A Billion Stars Can’t Amount to You – Capítulo 263: No hay justicia. Solo ella tiene razón y usted está equivocado. (3)
En este mismo momento, no era importante si él oyó por casualidad su conversación con Qian Ge. Lo importante es que después de escuchar lo que dijo Qian Ge, no solo no se inmutó por ella, ¡sino que incluso se puso de pie y la ayudó a golpear a Qian Ge en la cara!
No era como si ella no hubiera escuchado lo terribles que podían ser sus palabras. En el pasado, ella lo odiaba sin fin por lo que le dijo, ¡pero nunca imaginó que él la protegería con sus crueles palabras!
Ji Yi sintió claramente que su ritmo cardíaco se aceleraba: Boom, boom, boom.
Ella miró fijamente a He Jichen.
La empleada se movió rápidamente mientras rápidamente arreglaba todos los tónicos nutricionales y sostenía las bolsas en sus manos.

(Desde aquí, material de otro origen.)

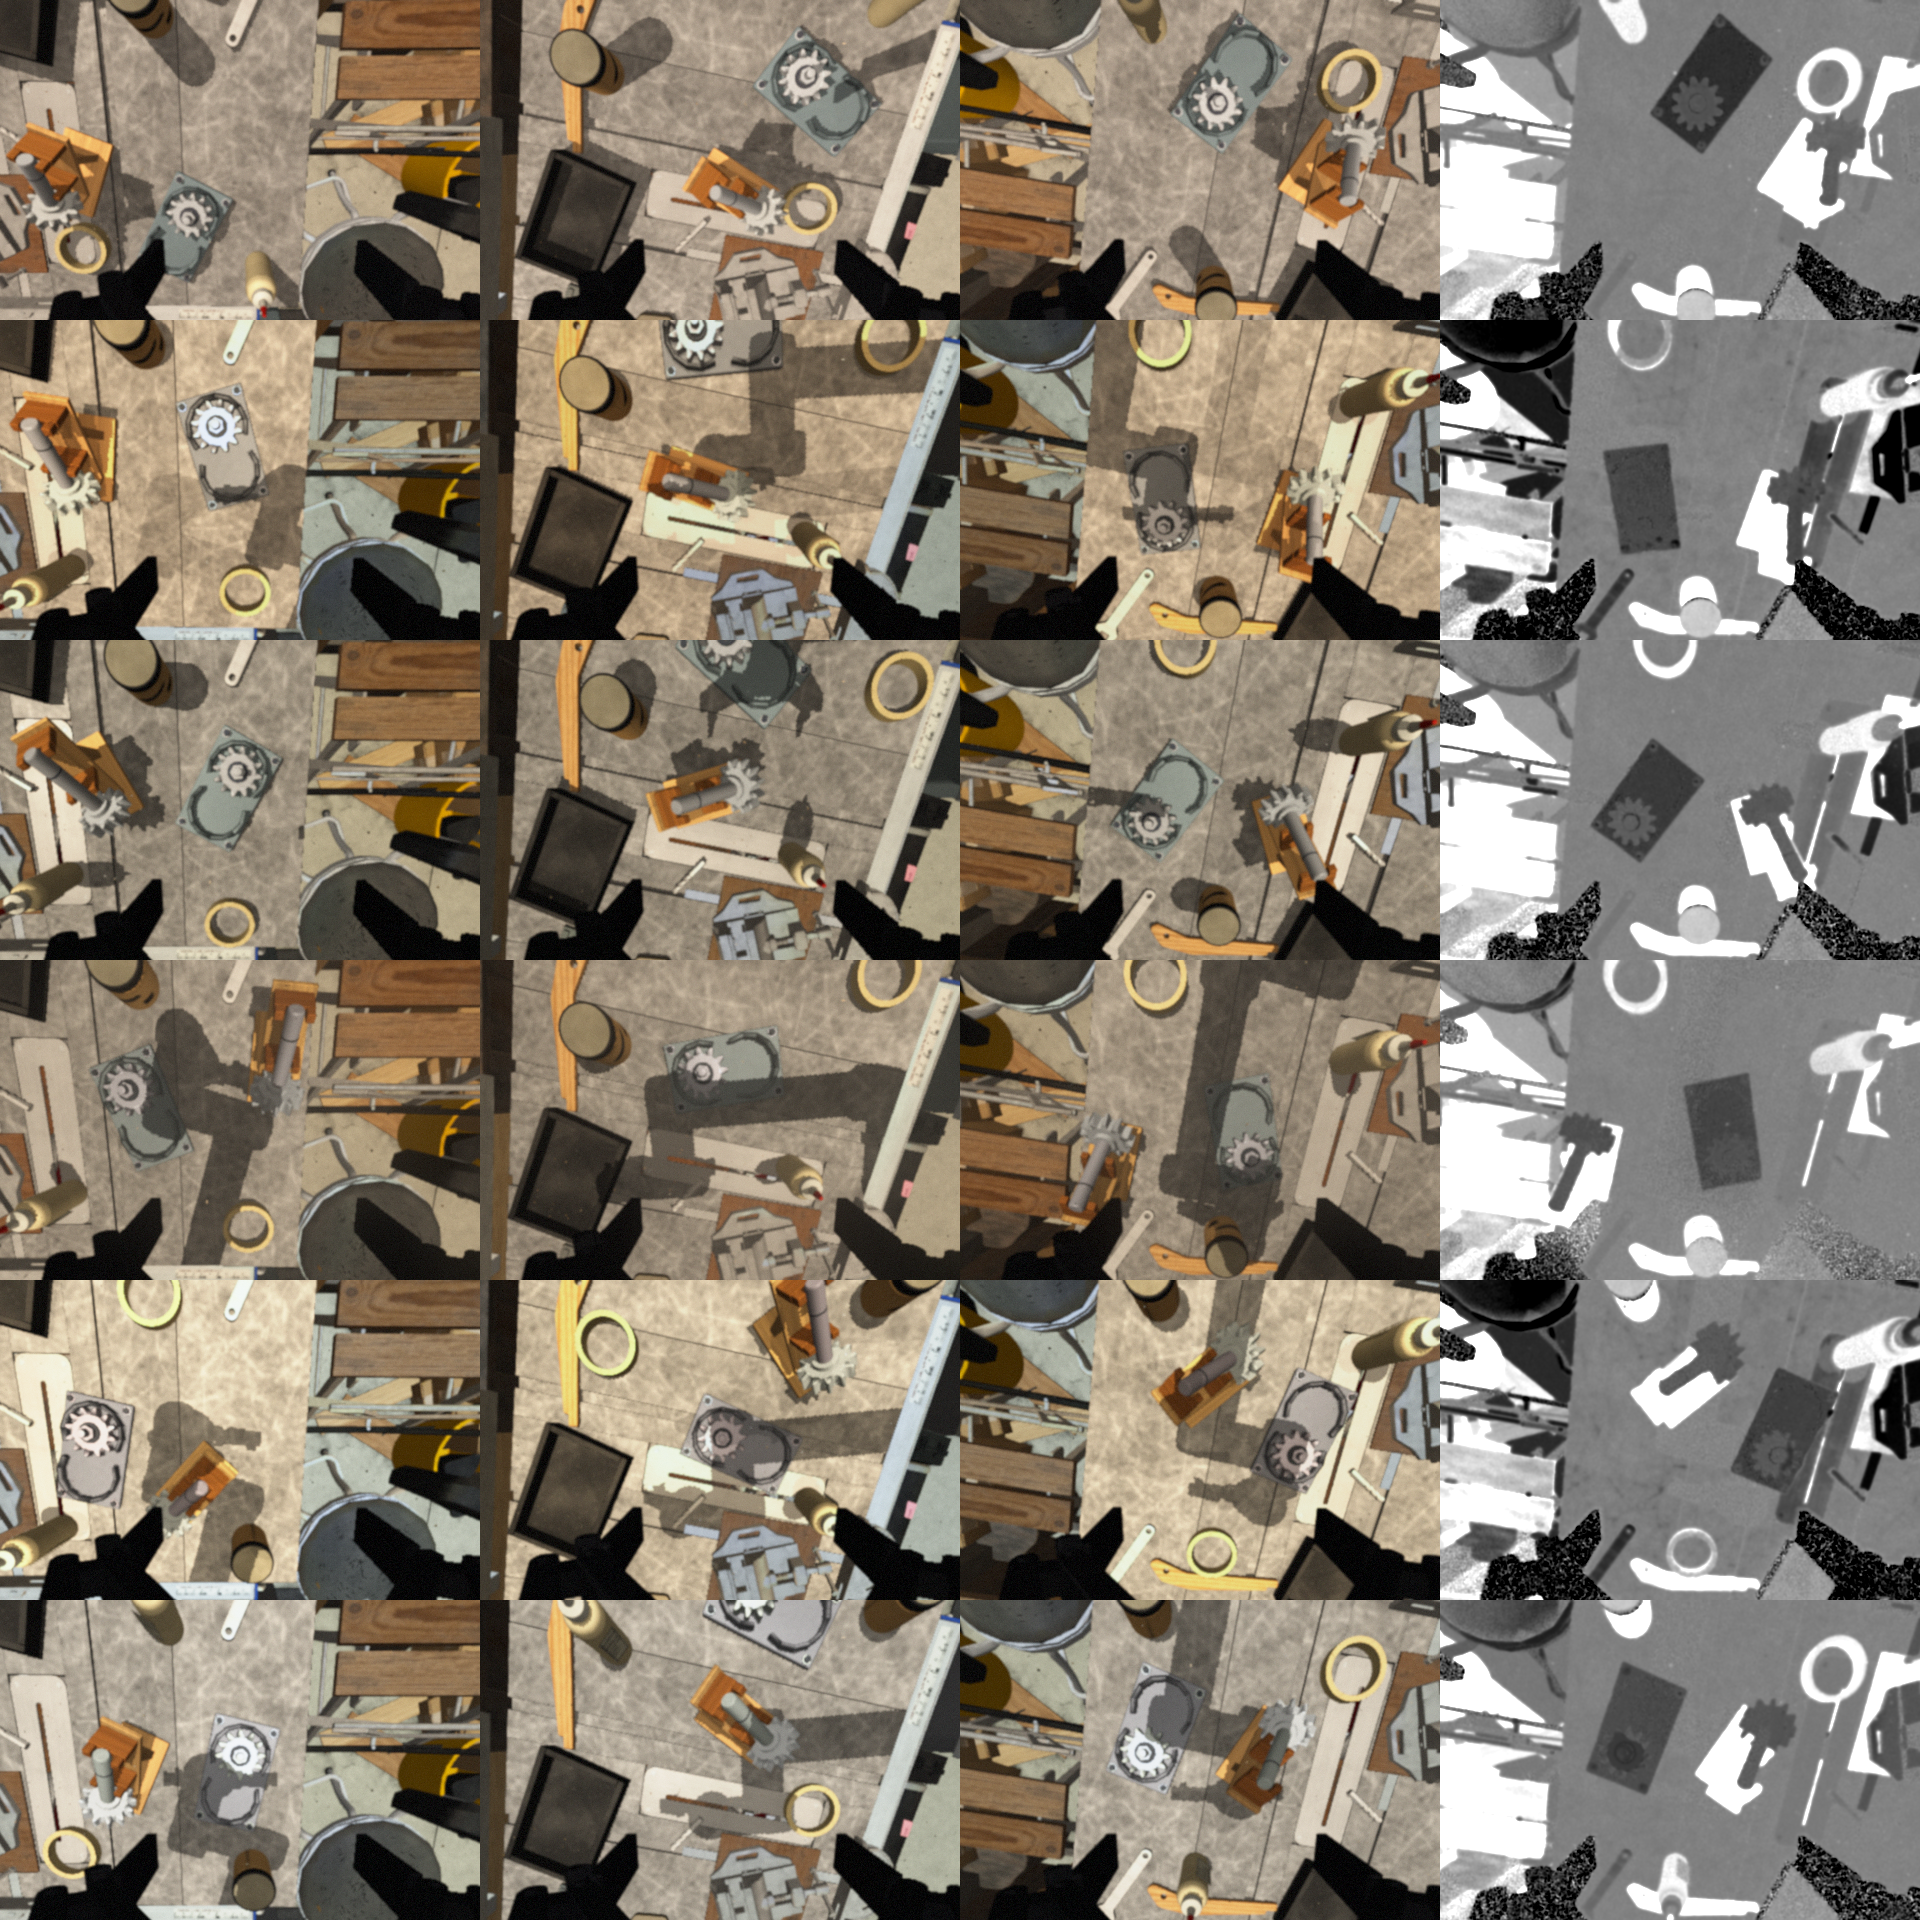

Justo cuando lloraba, «Adiós, señor, señorita», y antes de que pudiera darse la vuelta para irse, Jichen de repente gritó: «¡Espera!»
El asistente detuvo lo que estaba haciendo y miró a He Jichen. «Señor, ¿hay algo más con lo que le gustaría que lo ayudara?»
Jichen se giró tristemente y miró hacia la cama de Ji Yi en un punto específico de la cama durante unos segundos. Levantó los dedos y señaló dos veces a la cama. «Cambia las sábanas también. La papelera la tocó hace un momento. ¡Está sucia!»
Cuando Ji Yi escuchó esto, de repente se dio cuenta de que el lugar que He Jichen miraba era el mismo lugar donde se sentaba Qian Ge …
Entonces, ¿Él Jichen estaba parado afuera de la habitación del hotel en ese momento?
¿Qué va a decir que realmente escuchó que fui yo quien puso la espada allí?
Él sabe la verdad, entonces ¿por qué me está ayudando a luchar contra Qian Ge?
El corazón de Ji Yi ya estaba confundido, pero instantáneamente se convirtió en un completo desastre.
Después de que el asistente escuchara lo que dijo He Jichen, primero llevó los tónicos nutricionales fuera de la habitación y los puso en el pasillo. Luego ella rápidamente arrancó las sábanas.
Agarró las sábanas, planea irse a buscar nuevas y volver a cambiarlas. Cuando llegó a la puerta, He Jichen parecía como si recordara algo y dijo: «También, la alfombra en la habitación. Cambia eso también. ¡La BASURA pisó eso!»
Cuando He Jichen dijo esto, comenzó a pensar en dónde estaba Qian Ge. Luego señaló el entarimado fuera de la puerta y dijo: «… La basura también caminó en esa parte del suelo. Más tarde, fróteme cuidadosamente para mí …»
Después de una pausa, He Jichen agregó, «… ¡Oh, no, frótelo con desinfectante para salvarlo del virus sobrante que lleva la BASURA!»
Fue suficiente para He Jichen describir repetidamente a Qian Ge como basura, pero ordenar al asistente tan descaradamente alrededor de la habitación de Ji Yi hizo que Qian Ge fuera una especie de criatura horrible.
De pie en la puerta, el pequeño rostro de Qian Ge se sonrojó y se puso blanco pálido. Ella mordió con fuerza en su labio inferior cuando sus ojos se pusieron rojos. No pudo contenerlo y lloró: «Director He …»
Cuando He Jichen la escuchó hablar, sus ojos se volvieron y vio su cara que parecía estar a punto de llorar. No había ni una pizca de ternura en su rostro, ni una leve insinuación de darse por vencido. Mientras He Jichen analizaba su cerebro sobre lo que podría haber pasado por alto, le ordenó al asistente, «… También, envíe a alguien a que abra un purificador de aire. ¡Limpie el aire de la BASURA que estaba en la habitación!»
Las lágrimas comenzaron a brotar de los ojos de Qian Ge, tal vez porque se sentía tan avergonzada.
Él Jichen continuó agregando, como a propósito, «… También la puerta. ¡Basura la golpeó, así que límpiala una vez con desinfectante! ¡No, diez veces, para evitar que el invitado en la habitación se ensucie la mano!»